Prepare Slides

The slide preparation phase, often termed “dropping,” is the pivotal moment where the suspended cells are physically transferred to a solid support for analysis. The quality of the final cytogenetic result is heavily dependent on the interaction between the fixed cells, the glass surface, and the ambient environment. Mastery of this phase requires balancing physical variables to achieve the optimal “spread” of chromosomes

Ambient Conditions

The evaporation rate of the fixative dictates the spreading force.
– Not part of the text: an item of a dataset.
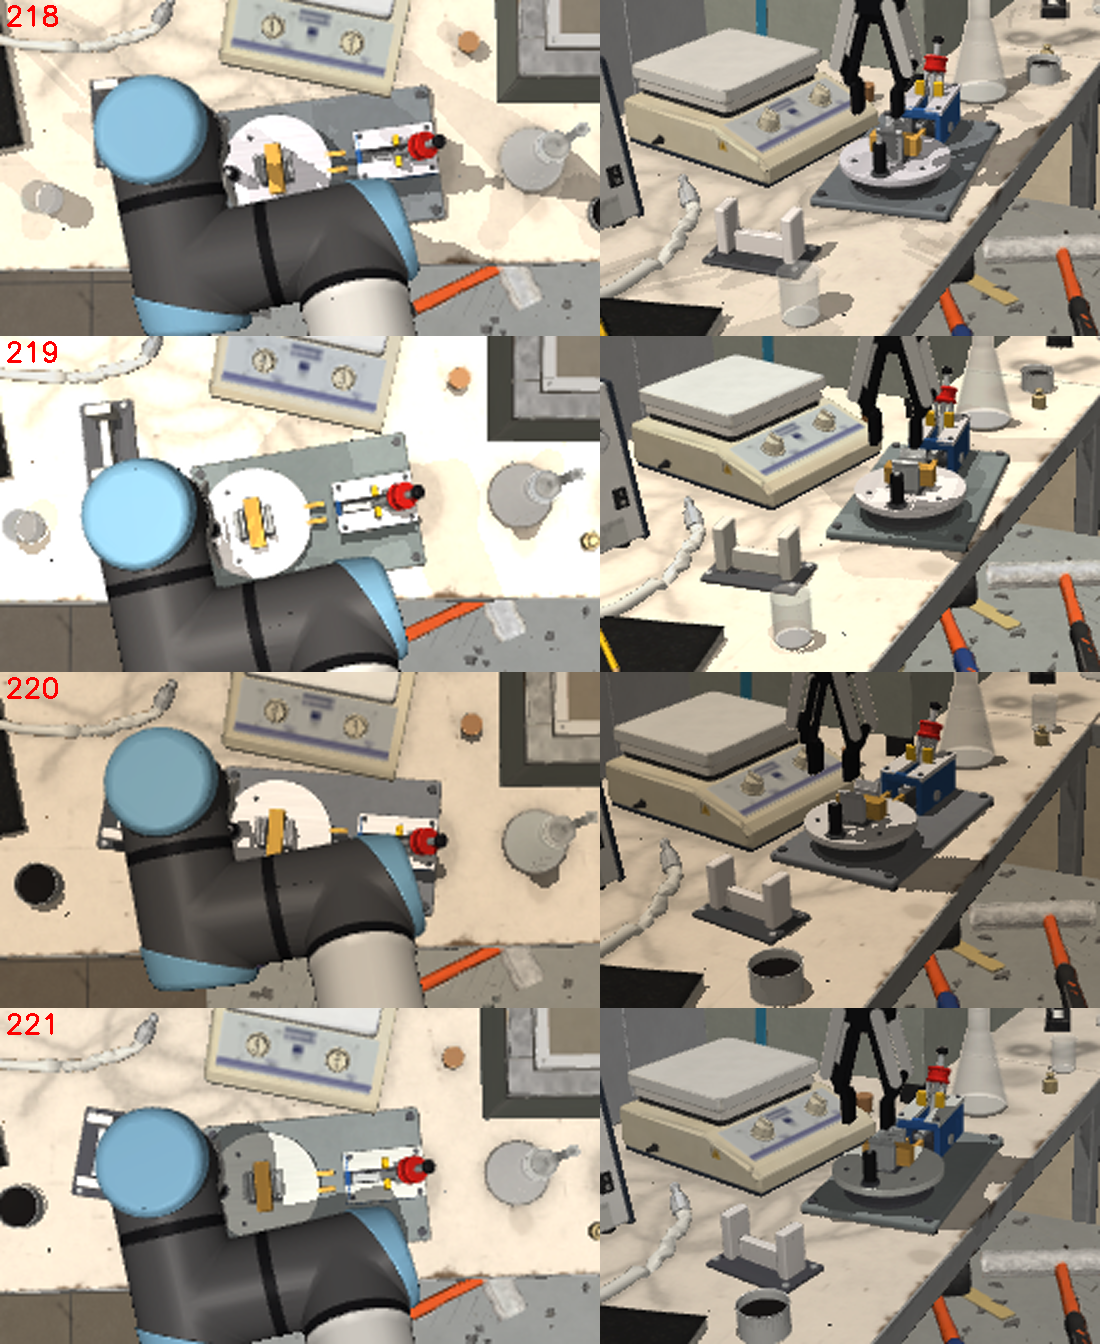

Laboratory scientists manipulate the environment to control this rate

  • Relative Humidity (RH): The most critical factor. The “Goldilocks Zone” is 40–55%
    • Low Humidity (<35%): Causes rapid drying, leading to “Tight” (under-spread) metaphases encased in cytoplasm. Correction: Add moisture (“huffing” on the slide), use cold wet slides, or decrease airflow
    • High Humidity (>60%): Causes slow drying and excessive water uptake, leading to “Scattered” (over-spread) metaphases or “refractile” chromosomes. Correction: Use heat (hot plate) or airflow to accelerate drying
  • Temperature
    • Cold Slides: Slow evaporation (good for dry days)
    • Hot Plate: Accelerates evaporation (good for humid days) and flattens cells
  • Airflow: Moving air removes methanol vapor, speeding up drying. Used to prevent “grey” morphology

Slide Quality (The QC Check)

Every slide is triaged under a phase-contrast microscope immediately after dropping to assess four parameters

  1. Cell Density: Cells should be evenly distributed but not touching. If too sparse, concentrate the pellet. If too dense, dilute with fixative
  2. Mitotic Index: The yield of dividing cells. If low, multiple slides are dropped to ensure sufficient analysis material
  3. Metaphase Spreading: The separation of chromosomes
    • Optimal: Circular spread with no overlaps
    • Tight: Ball of chromosomes (needs more humidity/spreading)
    • Scattered: Chromosomes lost from the group (needs faster drying)
  4. Morphology
    • Crisp/Dark: Good fixation
    • Refractile/Shiny: Water contamination (needs fresh fixative)
    • Fuzzy: Poor drying or over-hypotonization

Evaluate Harvest

A biological assessment of the culture’s success, guiding the downstream workflow

  • Grading Scale
    • Grade 4 (Excellent): High index, long chromosomes (prometaphase), no cytoplasm. Suitable for High-Resolution Banding
    • Grade 3 (Standard): Good index, mid-length chromosomes. Suitable for Routine Banding
    • Grade 2 (Suboptimal): Low index, short/fuzzy chromosomes. Requires Rescue Banding (solid stain or short trypsin)
    • Grade 1 (Failure): No metaphases. Do not band; investigate failure
  • Biological Artifacts: Evaluating for C-Anaphase (colcemid toxicity) or Pulverization (virus/premature condensation) helps diagnose culture issues

Troubleshoot (Reagents, Equipment, Specimens)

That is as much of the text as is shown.